A day-long boat trip to the surrounding small islands proved to be a winner though and included a slog to the top of a Dutch lighthouse that dates back to 1882. After this, I had a little sunbathe alone on my own stretch of private beach, like a lily-livered Robinson Crusoe waiting for a group of female Lilliputians to emerge from the undergrowth and soothe my furrowed brow with tropical oils. Alas though, this solo holiday proved to be short of loving (and praying, although the eating was quite decent).

I'd thoroughly recommend Belitung for your next long weekend if you're really looking to get away from it all. Check in at the Bukit Berahu, Kelayang Cottages, or the more expensive Lor In and kick back. Beep beep... incoming text message... throws mobile in the sea.

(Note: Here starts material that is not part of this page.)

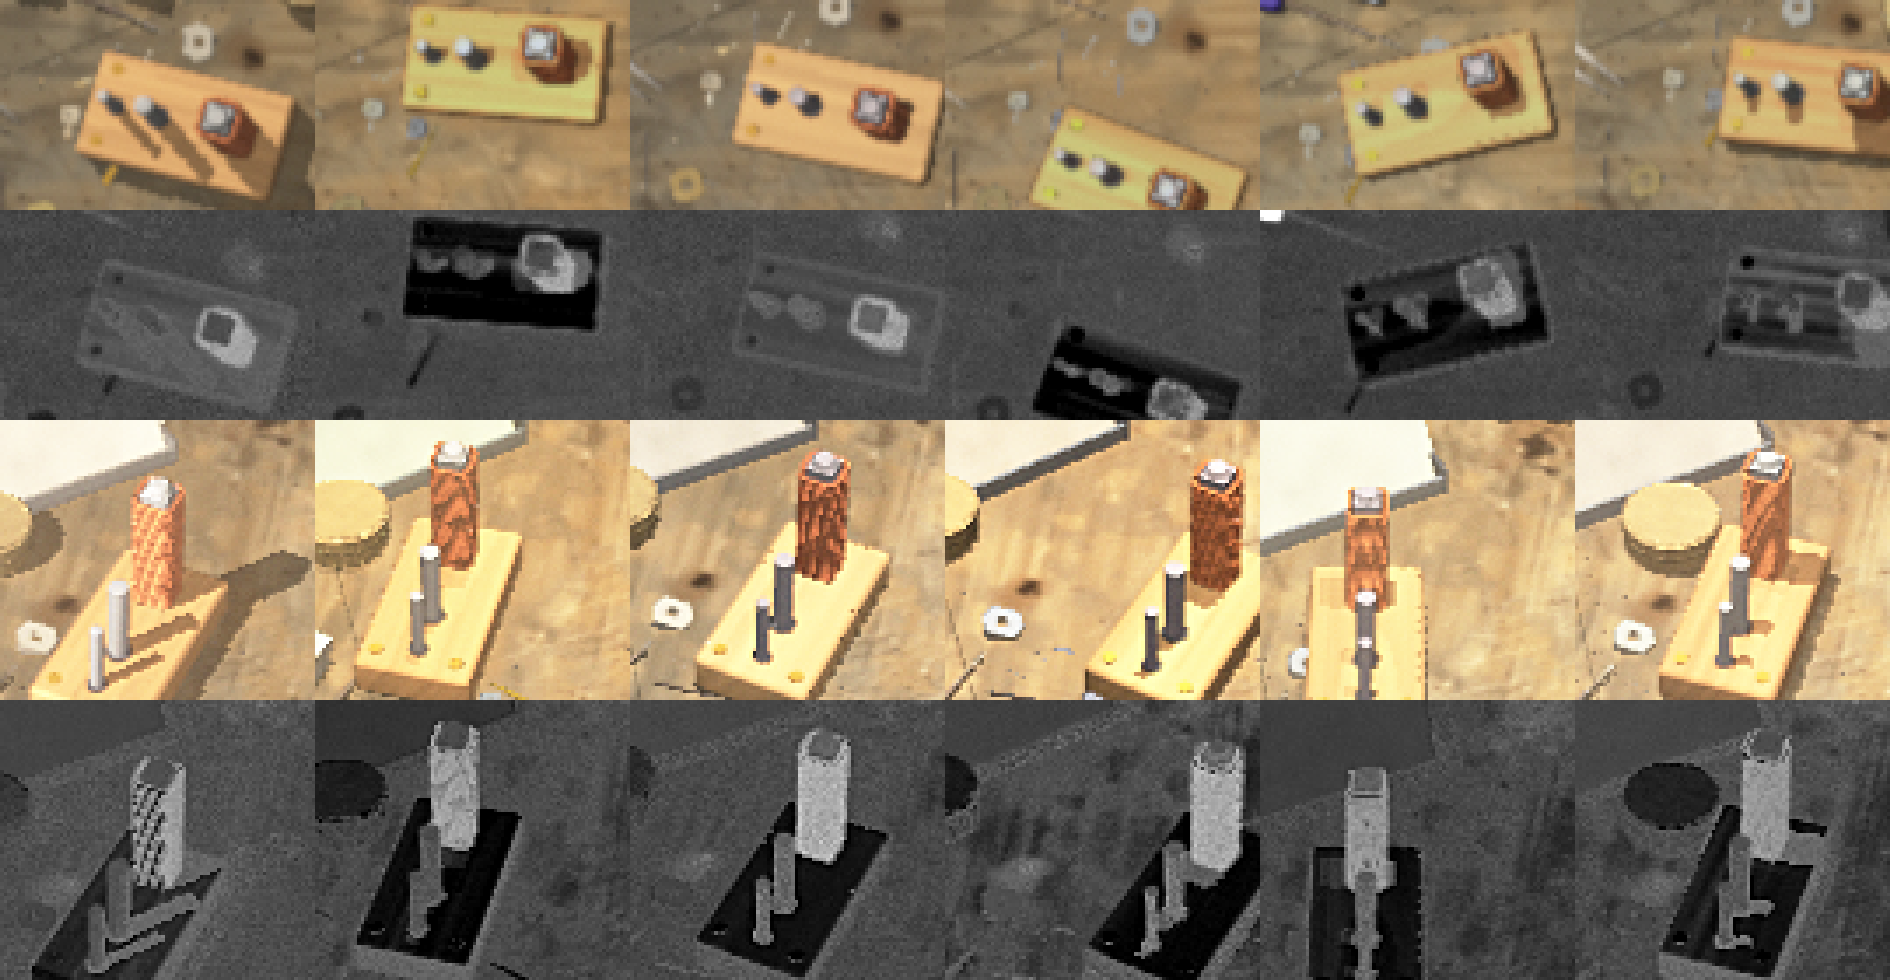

Wednesday, December 08, 2010

Ebeneezer Baike

This week, I thought that I'd take a spin up to where hungry hedonists of all social classes gorge themselves on pills every weekend like mosquitoes around a sockless ankle. I donned my best 'Saturday Night Fever' shirt, the one with collars large enough to allow me to hang-glide off the top of the BNI building, and headed up to Kota and that well-known temple of bacchanalian debauchery known as Stadium. This was all purely in the name of research you understand.


Stadium has been in operation for well over a decade now and basically seems to act as a kind of social pressure release valve that allows the city's youth to let off some steam and generally show a little sympathy for the Devil, something we all need to do occasionally in order to temporarily slip the bounds of our socially programmed sedation.

Heading inside my eyes tried to adjust to the near pitch black interior and failed miserably. The darkness of Indonesian discos is legendary and still a source of mystery to me. The only reason I can think of for the near total blackout is to protect the anonymity of various high rolling patrons who may be lurking in the gloom with their paramours. Surely one of the primary functions of the modern discotheque is to aid people in their quest for sexual gratification however, and in this context it might be nice to see what you're actually getting (and even if they are of the right gender at all).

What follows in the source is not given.